Long lunch lines at LAHS: What’s being done
Los Altos High School currently offers four lunch lines for over 2,000 students to get food within a 45-minute lunch period. The result? Students rushing to long lunch lines, students cutting and a frustrated student body.
The state’s free lunch program has also led more students to get lunch at LAHS, a leading cause of the longer lines. However, LAHS cannot open up additional pizza carts to combat this problem due to Mountain View Los Altos School District cafeteria service funding issues. More pizza carts require more cafeteria staff, which is in the District’s control. There are also less Parent Teacher Student Association volunteers to staff the carts, according to Assistant Principal Galen Rosenberg.
Due to the lengthy lines — spanning the length of the quad or longer — some students prefer to simply wait out the crowd of people for about 15–20 minutes before entering the lines. But sometimes there isn’t enough food remaining for students who arrive late at the pizza carts, due to the District’s waste management efforts and funding limitations imposed on the District through California’s free-lunch program funding allocations.
Exacerbating the long wait times, students often cut in front of one another, in hopes that their wait time will be shortened. Cutting is the most prominent student-induced issue that has risen from the long lines. Students, frustrated with the extensive line, approach their friends to reduce even a minute’s worth of wait.
Sophomore Dylan Gibson recorded the time from when he first stood in line to when he received the pizza, which took approximately 13 minutes. During these 13 minutes, about 13 people cut in front of him in line.
“People either cut you or you cut them,” sophomore Georgia Bradley said. “You have to cut into the front if you want to eat, otherwise they’re like, ‘Oops, we’re out of food.’”
Many students admitted to cutting when asked, most just seeing friends in the line and grouping together to talk.
“Cutting isn’t a big enough problem for us to address,” Rosenberg said. “It’s morally ambiguous because students don’t think it’s cutting when they’re talking with their friends.”

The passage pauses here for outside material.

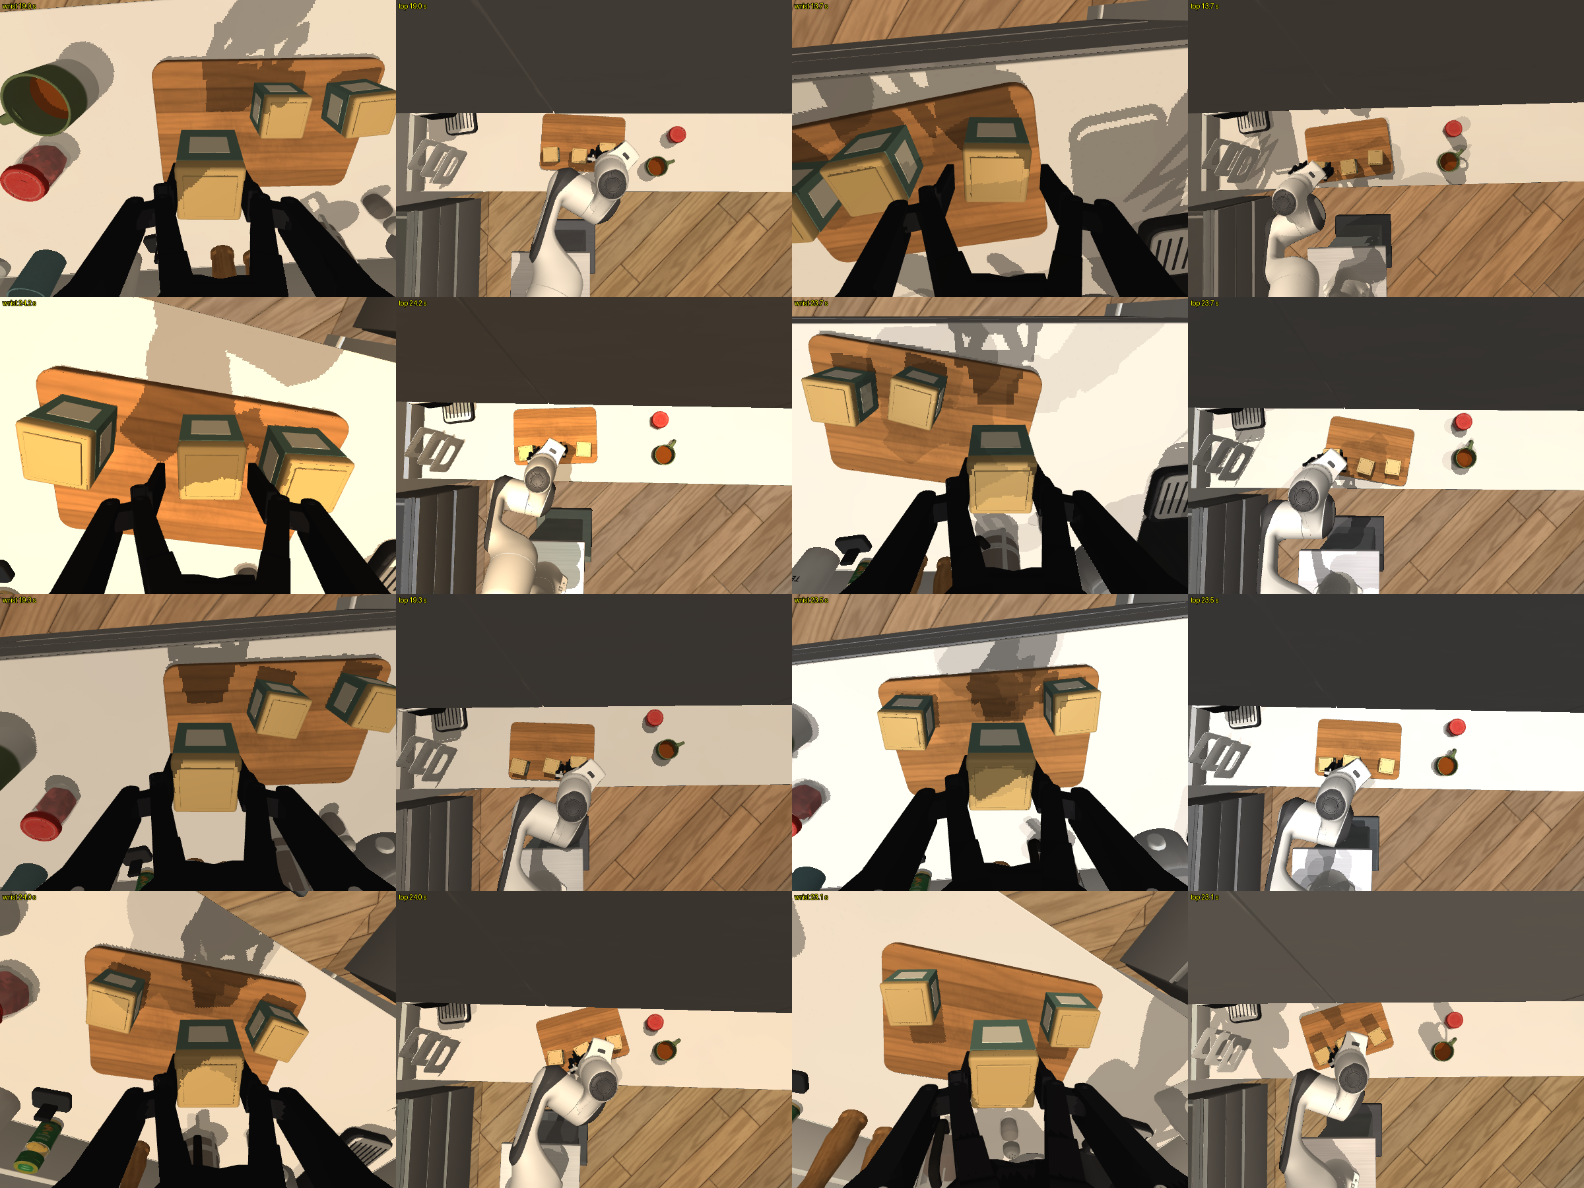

Rosenberg said there are measures being taken to this issue through parent volunteers and teachers. However, there has been no administrative action as this issue isn’t pressing enough to warrant immediate attention.
“There are problems that are a concern, but there isn’t really a clear or cost-benefit-wise reason to address them as a priority,” Rosenberg said. “I would not put it up in the list of critical issues that need to be addressed immediately.”

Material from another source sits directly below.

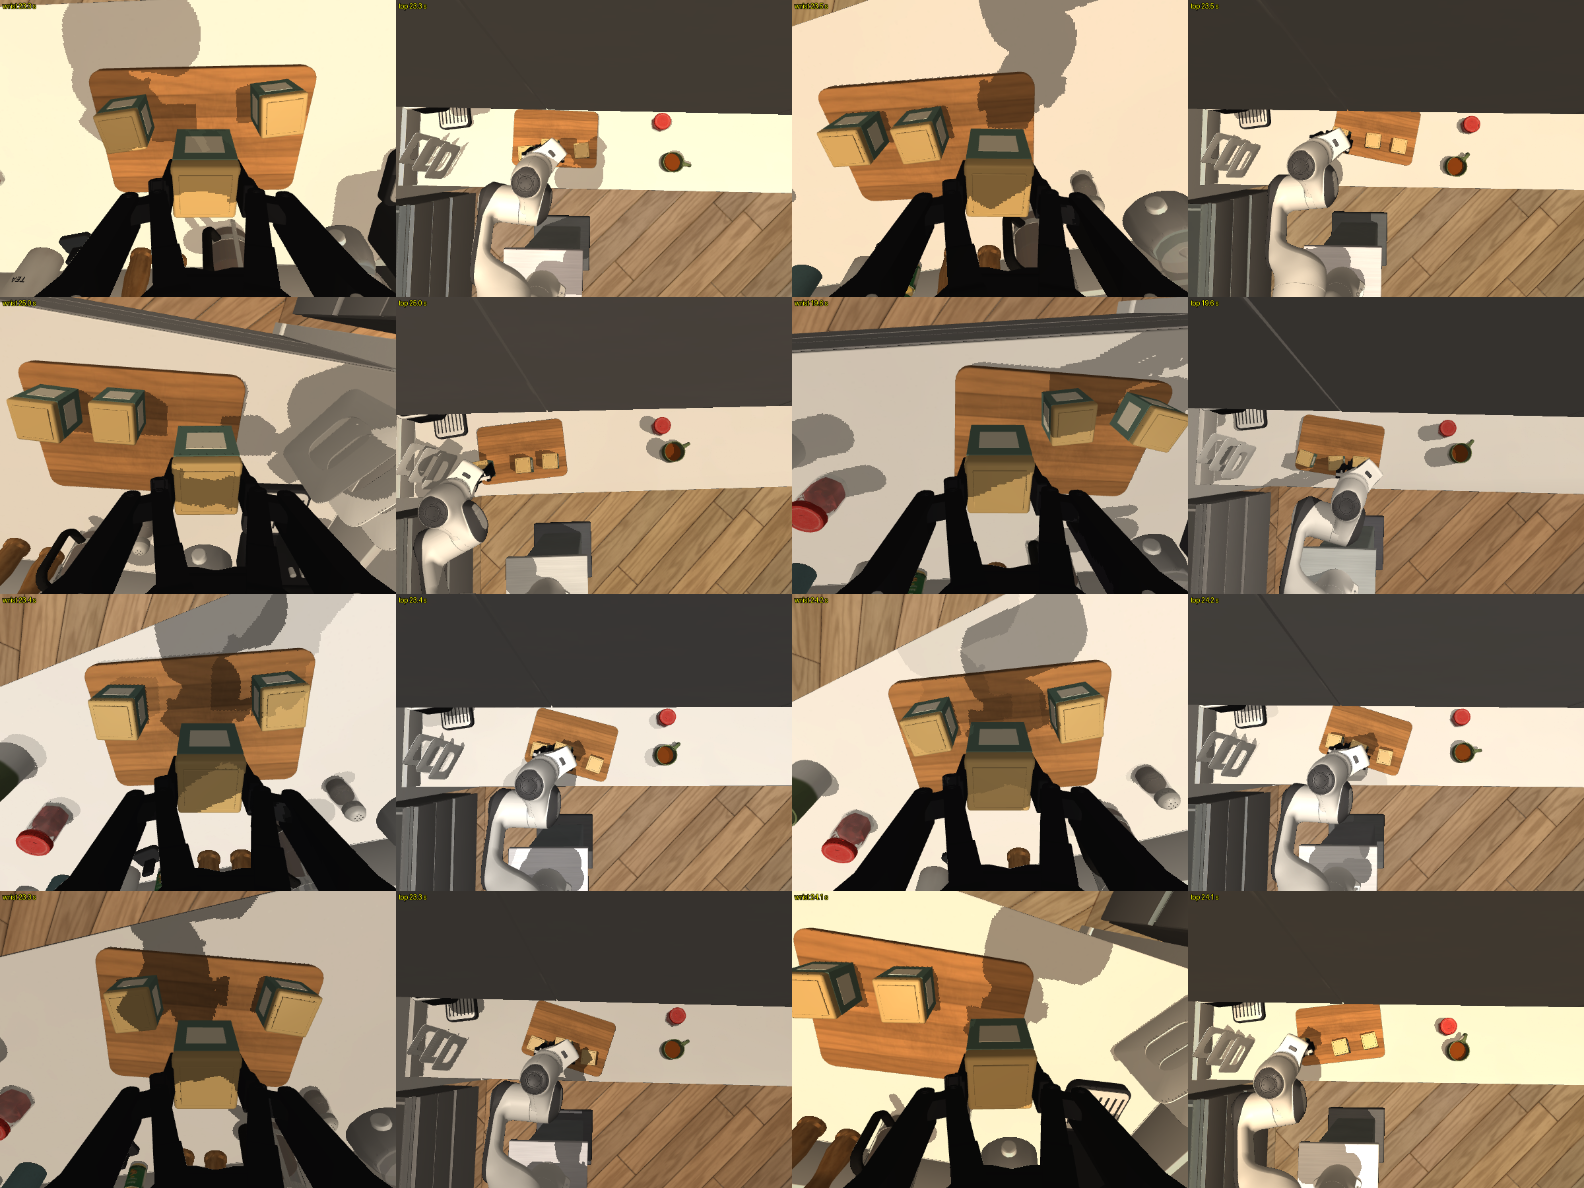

RJ | Nov 8, 2021 at 3:02 pm
Regarding the long lunch lines, is it possible to ask the Junior class to alternate weeks and people, to volunteer to distribute food to the other classes from three or four more carts?
Failing that, is staggered lunch hour times possible?
From this report, it’s difficult to determine if the biggest problem is a lack of manpower to help distribute food or if it is a lack of food, as shortages were also mentioned. Students need to have a relaxing lunch hour and not be stressed by what is described in the article.
If nothing will solve the problem by the school (and it appears as if the Vice Principal is disinterested in engaging in dialog towards a resolution) then perhaps classmates can communicate in groups, and bring their lunch from home on certain days, or for certain weeks.
It’s easy to make those wraps that students seem to like so much. With some creativity, students can solve this issue for themselves.
Regardless of the solution or lack thereof, cutting in line, if one receives food, is not okay. If a person cuts in line and accepts food at the end of their wait, it is not a friendly conversation. It is cutting.
It’s rude. It will not fly, in the real world. It *is* a moral issue. Ms. Rosenberg needs to know that, as well as all the students at LAHS. All cutters will have a very rude awakening, when and if they try that at university or in their places of work.
Thank you, for reporting so candidly about the topic of how the lunches are faring at your school.